My clients rave about this orzo salad! It's the perfect appetizer or a side dish. The saltiness of the capers and olives is the secret to this dish. This salad will bring colors and flavors to your table. Have fun with this salad! You can add herbs, cheese, or different seasonings like paprika, black peppers, and even red pepper flakes. It goes perfectly with grilled chicken or any flaky fish.
Photos by Lauren Zaser
Serves: 4 - 6 people
- 1 lb orzo
- 1 bunch asparagus
- 1/2 cup kalamata olives, sliced
- 3 tbsp capers
- 1 pint cherry tomato
- 3 lemons, juiced
- 3 tbsp extra virgin olive oil
- 1/4 cup pistachio, chopped
- Bring a large pot of salted water to a boil.

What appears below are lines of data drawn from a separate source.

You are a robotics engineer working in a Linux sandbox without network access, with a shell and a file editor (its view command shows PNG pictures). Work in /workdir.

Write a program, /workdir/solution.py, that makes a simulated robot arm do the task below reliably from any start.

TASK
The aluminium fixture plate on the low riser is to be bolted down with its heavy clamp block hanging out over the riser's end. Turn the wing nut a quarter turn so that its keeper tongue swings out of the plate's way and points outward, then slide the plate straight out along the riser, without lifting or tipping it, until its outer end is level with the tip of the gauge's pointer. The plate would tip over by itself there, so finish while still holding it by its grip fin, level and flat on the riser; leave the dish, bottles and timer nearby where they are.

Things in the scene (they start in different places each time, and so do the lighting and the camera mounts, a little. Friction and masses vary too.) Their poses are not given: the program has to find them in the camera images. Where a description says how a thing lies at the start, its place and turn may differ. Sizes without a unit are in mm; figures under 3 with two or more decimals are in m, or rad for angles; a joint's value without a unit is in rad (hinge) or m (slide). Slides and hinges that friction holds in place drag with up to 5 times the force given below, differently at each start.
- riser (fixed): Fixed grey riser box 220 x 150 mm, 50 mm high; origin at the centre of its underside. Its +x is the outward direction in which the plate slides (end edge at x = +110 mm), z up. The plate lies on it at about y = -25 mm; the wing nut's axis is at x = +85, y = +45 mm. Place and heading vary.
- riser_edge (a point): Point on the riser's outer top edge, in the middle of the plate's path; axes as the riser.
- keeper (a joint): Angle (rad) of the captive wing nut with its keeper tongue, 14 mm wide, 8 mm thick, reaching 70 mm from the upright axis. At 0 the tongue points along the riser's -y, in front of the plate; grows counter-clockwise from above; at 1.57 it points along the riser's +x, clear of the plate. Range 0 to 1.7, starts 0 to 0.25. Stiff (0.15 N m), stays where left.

- Clean and chop asparagus into thirds.
- Drop the orzo and cook for 7 minutes, then add chopped asparagus and cook for additional 2 minutes.
- Reserve 1/2 cup of pasta water.
- Drain the orzo and asparagus. Let them cool for a few minutes. Transfer to a large bowl.
- Combine cooled orzo, asparagus, olives, capers, and cherry tomatoes.
- Toss with lemon juice, reserved pasta water, and olive oil until well combined.
- Garnish with chopped pistachio.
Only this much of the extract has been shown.